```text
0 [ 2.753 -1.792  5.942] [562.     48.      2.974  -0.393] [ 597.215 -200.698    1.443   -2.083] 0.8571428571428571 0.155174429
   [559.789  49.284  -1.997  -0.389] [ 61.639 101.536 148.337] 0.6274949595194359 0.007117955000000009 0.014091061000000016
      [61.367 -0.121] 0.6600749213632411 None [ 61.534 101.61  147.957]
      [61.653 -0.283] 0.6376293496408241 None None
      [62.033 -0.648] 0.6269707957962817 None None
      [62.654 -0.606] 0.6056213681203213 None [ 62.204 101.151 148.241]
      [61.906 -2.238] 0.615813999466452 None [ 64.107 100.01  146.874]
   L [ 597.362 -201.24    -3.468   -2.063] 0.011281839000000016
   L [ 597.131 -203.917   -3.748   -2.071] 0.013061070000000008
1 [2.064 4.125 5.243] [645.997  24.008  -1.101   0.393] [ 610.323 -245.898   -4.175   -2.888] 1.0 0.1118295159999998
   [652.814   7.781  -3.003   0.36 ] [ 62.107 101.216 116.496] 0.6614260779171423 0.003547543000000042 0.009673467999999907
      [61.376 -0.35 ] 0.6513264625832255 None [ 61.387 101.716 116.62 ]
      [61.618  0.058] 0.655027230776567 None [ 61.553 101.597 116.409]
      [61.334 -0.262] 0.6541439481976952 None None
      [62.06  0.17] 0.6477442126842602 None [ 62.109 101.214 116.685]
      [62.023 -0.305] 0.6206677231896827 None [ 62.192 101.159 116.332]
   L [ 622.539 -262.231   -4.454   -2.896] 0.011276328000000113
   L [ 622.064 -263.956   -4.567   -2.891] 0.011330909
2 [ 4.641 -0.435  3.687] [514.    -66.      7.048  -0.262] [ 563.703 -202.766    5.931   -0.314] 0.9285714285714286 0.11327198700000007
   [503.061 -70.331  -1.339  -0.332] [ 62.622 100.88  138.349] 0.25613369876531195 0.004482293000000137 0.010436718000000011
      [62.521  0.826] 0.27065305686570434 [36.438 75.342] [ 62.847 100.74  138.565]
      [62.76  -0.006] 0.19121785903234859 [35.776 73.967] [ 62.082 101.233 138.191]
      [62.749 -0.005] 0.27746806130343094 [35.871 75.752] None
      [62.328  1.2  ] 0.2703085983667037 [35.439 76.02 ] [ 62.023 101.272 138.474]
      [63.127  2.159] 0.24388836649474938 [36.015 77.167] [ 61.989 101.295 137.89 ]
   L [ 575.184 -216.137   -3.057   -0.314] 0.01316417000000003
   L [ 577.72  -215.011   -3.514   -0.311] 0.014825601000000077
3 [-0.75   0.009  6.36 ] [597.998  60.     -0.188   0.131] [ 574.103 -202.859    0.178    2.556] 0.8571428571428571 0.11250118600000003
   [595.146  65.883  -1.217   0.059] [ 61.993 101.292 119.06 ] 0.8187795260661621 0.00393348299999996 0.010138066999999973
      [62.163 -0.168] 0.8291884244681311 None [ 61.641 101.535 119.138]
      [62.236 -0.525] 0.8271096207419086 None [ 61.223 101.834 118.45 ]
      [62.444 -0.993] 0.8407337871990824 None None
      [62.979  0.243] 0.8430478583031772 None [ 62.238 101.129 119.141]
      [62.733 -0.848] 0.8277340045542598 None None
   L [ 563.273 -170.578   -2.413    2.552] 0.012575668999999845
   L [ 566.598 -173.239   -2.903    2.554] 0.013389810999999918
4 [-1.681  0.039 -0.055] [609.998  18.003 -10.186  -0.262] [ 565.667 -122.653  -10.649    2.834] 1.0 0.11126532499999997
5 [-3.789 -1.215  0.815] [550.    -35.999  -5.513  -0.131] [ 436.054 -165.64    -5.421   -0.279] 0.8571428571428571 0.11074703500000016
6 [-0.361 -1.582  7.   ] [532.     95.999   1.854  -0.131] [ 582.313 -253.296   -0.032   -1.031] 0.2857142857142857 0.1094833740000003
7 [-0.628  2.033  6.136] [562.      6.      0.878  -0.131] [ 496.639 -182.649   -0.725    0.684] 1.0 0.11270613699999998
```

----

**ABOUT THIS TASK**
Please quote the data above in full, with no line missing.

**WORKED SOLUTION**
```text
0 [ 2.753 -1.792  5.942] [562.     48.      2.974  -0.393] [ 597.215 -200.698    1.443   -2.083] 0.8571428571428571 0.155174429
   [559.789  49.284  -1.997  -0.389] [ 61.639 101.536 148.337] 0.6274949595194359 0.007117955000000009 0.014091061000000016
      [61.367 -0.121] 0.6600749213632411 None [ 61.534 101.61  147.957]
      [61.653 -0.283] 0.6376293496408241 None None
      [62.033 -0.648] 0.6269707957962817 None None
      [62.654 -0.606] 0.6056213681203213 None [ 62.204 101.151 148.241]
      [61.906 -2.238] 0.615813999466452 None [ 64.107 100.01  146.874]
   L [ 597.362 -201.24    -3.468   -2.063] 0.011281839000000016
   L [ 597.131 -203.917   -3.748   -2.071] 0.013061070000000008
1 [2.064 4.125 5.243] [645.997  24.008  -1.101   0.393] [ 610.323 -245.898   -4.175   -2.888] 1.0 0.1118295159999998
   [652.814   7.781  -3.003   0.36 ] [ 62.107 101.216 116.496] 0.6614260779171423 0.003547543000000042 0.009673467999999907
      [61.376 -0.35 ] 0.6513264625832255 None [ 61.387 101.716 116.62 ]
      [61.618  0.058] 0.655027230776567 None [ 61.553 101.597 116.409]
      [61.334 -0.262] 0.6541439481976952 None None
      [62.06  0.17] 0.6477442126842602 None [ 62.109 101.214 116.685]
      [62.023 -0.305] 0.6206677231896827 None [ 62.192 101.159 116.332]
   L [ 622.539 -262.231   -4.454   -2.896] 0.011276328000000113
   L [ 622.064 -263.956   -4.567   -2.891] 0.011330909
2 [ 4.641 -0.435  3.687] [514.    -66.      7.048  -0.262] [ 563.703 -202.766    5.931   -0.314] 0.9285714285714286 0.11327198700000007
   [503.061 -70.331  -1.339  -0.332] [ 62.622 100.88  138.349] 0.25613369876531195 0.004482293000000137 0.010436718000000011
      [62.521  0.826] 0.27065305686570434 [36.438 75.342] [ 62.847 100.74  138.565]
      [62.76  -0.006] 0.19121785903234859 [35.776 73.967] [ 62.082 101.233 138.191]
      [62.749 -0.005] 0.27746806130343094 [35.871 75.752] None
      [62.328  1.2  ] 0.2703085983667037 [35.439 76.02 ] [ 62.023 101.272 138.474]
      [63.127  2.159] 0.24388836649474938 [36.015 77.167] [ 61.989 101.295 137.89 ]
   L [ 575.184 -216.137   -3.057   -0.314] 0.01316417000000003
   L [ 577.72  -215.011   -3.514   -0.311] 0.014825601000000077
3 [-0.75   0.009  6.36 ] [597.998  60.     -0.188   0.131] [ 574.103 -202.859    0.178    2.556] 0.8571428571428571 0.11250118600000003
   [595.146  65.883  -1.217   0.059] [ 61.993 101.292 119.06 ] 0.8187795260661621 0.00393348299999996 0.010138066999999973
      [62.163 -0.168] 0.8291884244681311 None [ 61.641 101.535 119.138]
      [62.236 -0.525] 0.8271096207419086 None [ 61.223 101.834 118.45 ]
      [62.444 -0.993] 0.8407337871990824 None None
      [62.979  0.243] 0.8430478583031772 None [ 62.238 101.129 119.141]
      [62.733 -0.848] 0.8277340045542598 None None
   L [ 563.273 -170.578   -2.413    2.552] 0.012575668999999845
   L [ 566.598 -173.239   -2.903    2.554] 0.013389810999999918
4 [-1.681  0.039 -0.055] [609.998  18.003 -10.186  -0.262] [ 565.667 -122.653  -10.649    2.834] 1.0 0.11126532499999997
5 [-3.789 -1.215  0.815] [550.    -35.999  -5.513  -0.131] [ 436.054 -165.64    -5.421   -0.279] 0.8571428571428571 0.11074703500000016
6 [-0.361 -1.582  7.   ] [532.     95.999   1.854  -0.131] [ 582.313 -253.296   -0.032   -1.031] 0.2857142857142857 0.1094833740000003
7 [-0.628  2.033  6.136] [562.      6.      0.878  -0.131] [ 496.639 -182.649   -0.725    0.684] 1.0 0.11270613699999998
```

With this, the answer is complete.